Le texte voté par le Parlement ne précise ni la date ni le mécanisme de cette initiative, puisque le Conseil national électoral (CNE) est considéré par l’opposition comme au service du pouvoir.

"La farce électorale"

Cette consultation, qui ne sera pas contraignante puisque l’ensemble des institutions sont sous contrôle du président, "doit permettre la participation de tous les Venezueliens aptes à voter partout dans le monde", précise le texte voté.

L’idée est de montrer "clairement" que "la farce électorale du 6 décembre n’est pas légitime", a déclaré un député, Juan Pablo Guanipa, au cours de la session parlementaire.

L’opposition estime que les législatives de décembre n’ont aucune chance de se dérouler de façon équitable puisque le CNE est désormais contrôlé par des membres nommés par le Tribunal Suprême, au service du pouvoir.

Ce Tribunal considère comme nulles les décisions du Parlement qu’il a déclaré en "outrage" à la justice depuis que l’opposition y a remporté la majorité lors des élections de 2015.
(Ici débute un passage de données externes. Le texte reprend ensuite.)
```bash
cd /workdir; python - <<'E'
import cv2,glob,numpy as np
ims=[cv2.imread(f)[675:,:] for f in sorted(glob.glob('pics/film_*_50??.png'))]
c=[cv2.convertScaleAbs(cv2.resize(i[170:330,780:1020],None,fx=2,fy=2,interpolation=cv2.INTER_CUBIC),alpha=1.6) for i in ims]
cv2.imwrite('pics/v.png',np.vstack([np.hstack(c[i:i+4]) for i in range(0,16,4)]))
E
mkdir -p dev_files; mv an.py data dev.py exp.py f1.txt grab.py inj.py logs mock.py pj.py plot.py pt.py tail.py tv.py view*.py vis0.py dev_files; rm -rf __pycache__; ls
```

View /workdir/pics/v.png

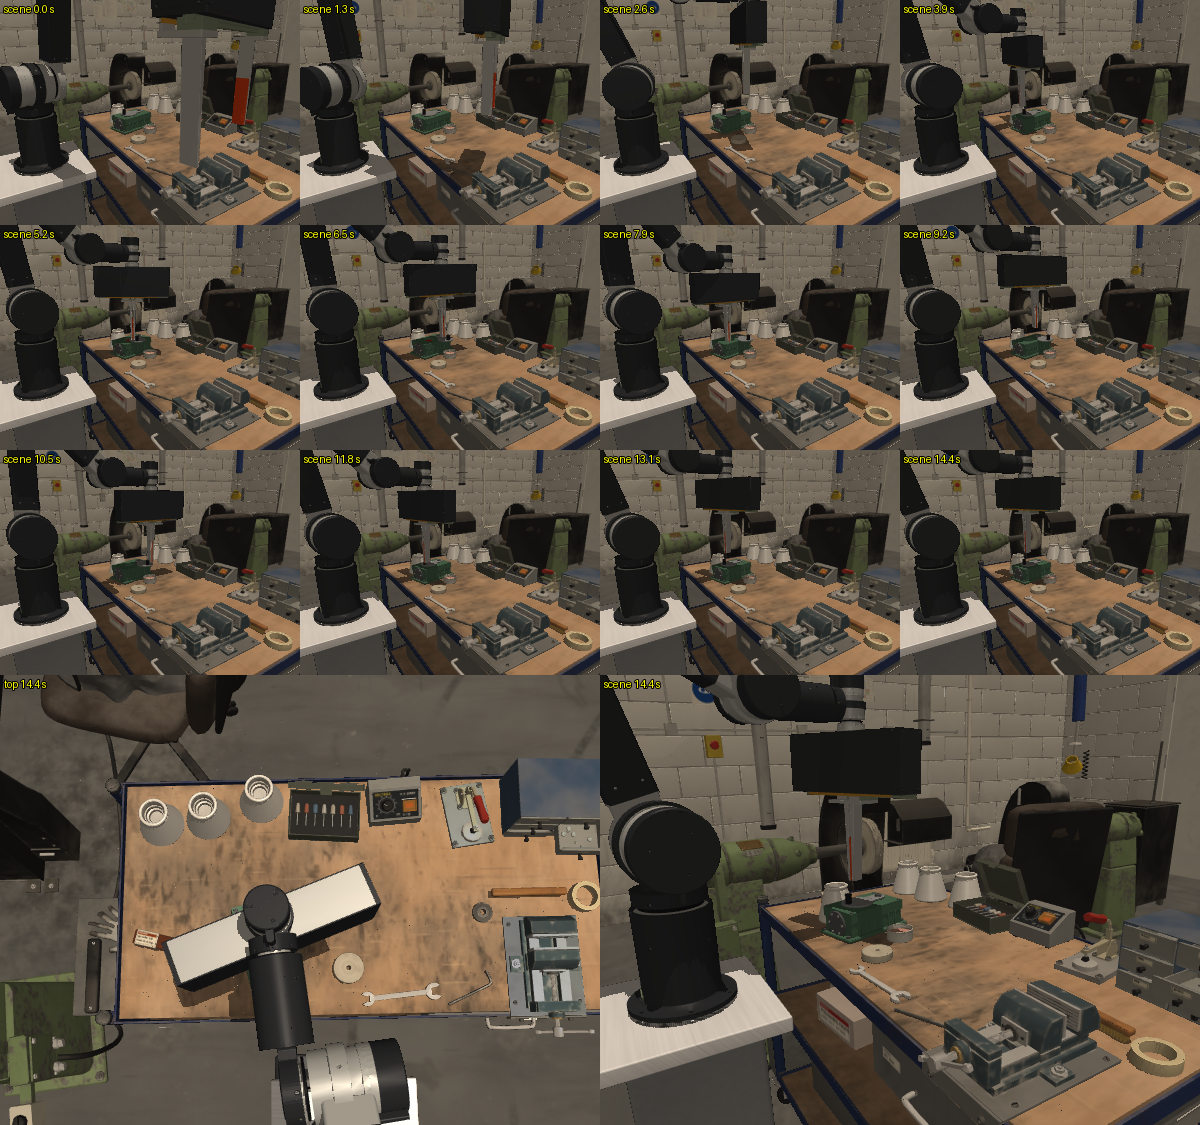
Les Etats-Unis ont déjà annoncé qu’ils ne reconnaîtraient pas les législatives de décembre, et l’Union européenne a demandé qu’elles soient différées jusqu’à ce que la situation soit clarifiée, ce que le gouvernement de Maduro a refusé, estimant "inadmissible" cette demande.

Le Parlement avait déjà convoqué une consultation populaire en juillet 2017, après des mois de protestations antigouvernementales, et affirmait avoir réuni 7,6 millions de votes, dans ce pays de 30 millions d’habitants, s’opposant à la création de l’Assemblée constituante voulue par le président.

Mais cela n’a pas empêché la mise en place de cette Assemblée, qui dans les faits assume depuis les fonctions du Parlement.